1.3.4 HYPODERMIS: This is the third and fattiest layer of the skin. It insulates the body against heat loss and is a store for energy.
1.3.5 DERMIS: This is the middle layer of the skin which contains the sensory receptors and is the location of the sweat glans as well as hair follicles and many small blood vessels
2 EXCRETION: It is the process by which waste products of metabolism are removed from the body
2.1 NITROGENOUS WASTE: These are waste substances that contain the element nitrogen. Example: Urea and Ammonia
2.2 THE URINARY SYSTEM
2.2.1 THE BLADDER: A muscular bag that stores urine.
2.2.1.1 URETHRA: A tube connected to the bladder which leads to the outside.
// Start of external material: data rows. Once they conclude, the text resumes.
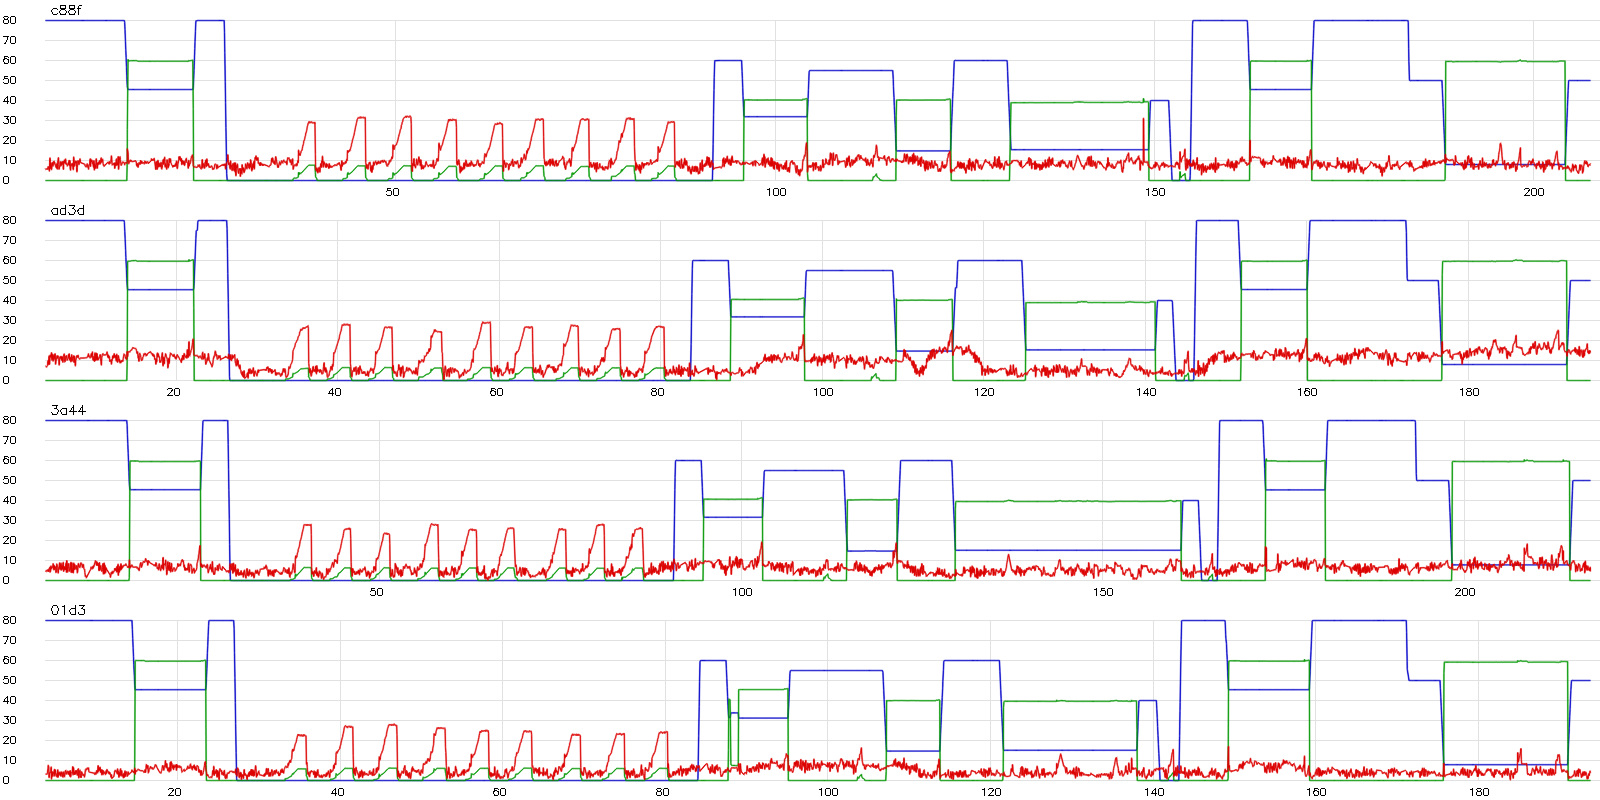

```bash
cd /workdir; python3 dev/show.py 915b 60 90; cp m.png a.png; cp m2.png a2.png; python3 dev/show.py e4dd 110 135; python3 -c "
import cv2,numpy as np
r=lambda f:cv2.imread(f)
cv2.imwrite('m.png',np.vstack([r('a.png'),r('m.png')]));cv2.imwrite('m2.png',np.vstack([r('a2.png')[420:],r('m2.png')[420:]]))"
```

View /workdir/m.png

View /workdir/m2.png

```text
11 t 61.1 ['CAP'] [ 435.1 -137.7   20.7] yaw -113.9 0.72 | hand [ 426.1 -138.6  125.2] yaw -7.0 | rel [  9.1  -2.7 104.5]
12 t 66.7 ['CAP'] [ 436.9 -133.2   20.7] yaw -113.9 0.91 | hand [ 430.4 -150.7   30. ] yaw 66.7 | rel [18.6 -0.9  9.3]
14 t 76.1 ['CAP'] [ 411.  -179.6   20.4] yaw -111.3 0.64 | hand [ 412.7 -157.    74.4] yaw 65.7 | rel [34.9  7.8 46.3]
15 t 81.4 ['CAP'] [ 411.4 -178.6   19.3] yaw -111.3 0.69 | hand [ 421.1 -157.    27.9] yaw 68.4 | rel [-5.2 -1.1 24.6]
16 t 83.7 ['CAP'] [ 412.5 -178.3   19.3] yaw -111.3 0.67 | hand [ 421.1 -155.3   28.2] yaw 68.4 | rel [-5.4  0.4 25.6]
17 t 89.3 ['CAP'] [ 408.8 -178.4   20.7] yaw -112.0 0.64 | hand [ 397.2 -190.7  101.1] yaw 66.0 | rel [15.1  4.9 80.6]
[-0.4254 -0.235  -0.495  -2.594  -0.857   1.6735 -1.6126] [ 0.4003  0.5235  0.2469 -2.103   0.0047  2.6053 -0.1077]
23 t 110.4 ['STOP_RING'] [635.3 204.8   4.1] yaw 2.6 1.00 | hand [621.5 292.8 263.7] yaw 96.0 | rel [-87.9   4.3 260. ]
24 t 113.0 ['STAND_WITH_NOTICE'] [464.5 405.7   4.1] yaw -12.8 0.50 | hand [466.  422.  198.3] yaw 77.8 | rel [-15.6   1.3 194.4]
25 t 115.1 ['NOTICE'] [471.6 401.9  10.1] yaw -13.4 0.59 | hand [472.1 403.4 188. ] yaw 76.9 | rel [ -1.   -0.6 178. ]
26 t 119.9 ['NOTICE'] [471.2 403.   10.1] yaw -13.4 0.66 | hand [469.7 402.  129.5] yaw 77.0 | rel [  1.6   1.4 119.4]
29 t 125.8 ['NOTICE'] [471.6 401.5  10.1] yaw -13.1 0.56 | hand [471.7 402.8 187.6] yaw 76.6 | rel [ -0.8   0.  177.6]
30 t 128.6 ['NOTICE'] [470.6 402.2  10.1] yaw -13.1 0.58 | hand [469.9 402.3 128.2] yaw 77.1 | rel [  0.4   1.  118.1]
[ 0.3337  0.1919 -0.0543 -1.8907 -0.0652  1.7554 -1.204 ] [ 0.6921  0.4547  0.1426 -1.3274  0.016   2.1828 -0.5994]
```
2.2.1.1.1 SPHINCTERS: The are two ring-like muscles on the wall of the urethra. They contract to close the urethra and hold back the urine. The lower sphincter muscle is constantly controlled while the upper one is involuntary - it automatically relaxes when the bladder is full
2.2.1.2 URETERS: The two tubes from which urine passes out of the kidneys and into the bladder
2.2.2 THE KIDNEYS: The organ that removes excess organic molecules from the blood
2.2.2.1 THE CORTEX: This is the darker outer region of the kidney
2.2.2.2 THE NEPHRON:
2.2.2.3 THE MEDULLA: This is the middle layer of the kidney
2.2.2.3.1 THE PYRAMIDS: These are the bulges that point inwards towards the concave side of the kidney.
2.2.2.3.1.1 PELVIS: This is where the urine is emptied out by the pyramid through the medulla.
2.2.2.3.1.1.1 URETERS: The two tubes from which urine passes out of the kidneys and into the bladder
2.2.2.4 RENAL ARTERY: This is the artery that supplies blood to both kidneys. This leads straight from the body's main artery i.e. the Aorta.
2.2.2.5 RENAL VEIN: The 'clean' blood passes out through each renal vein to the main vein i.e. the Vena Cava.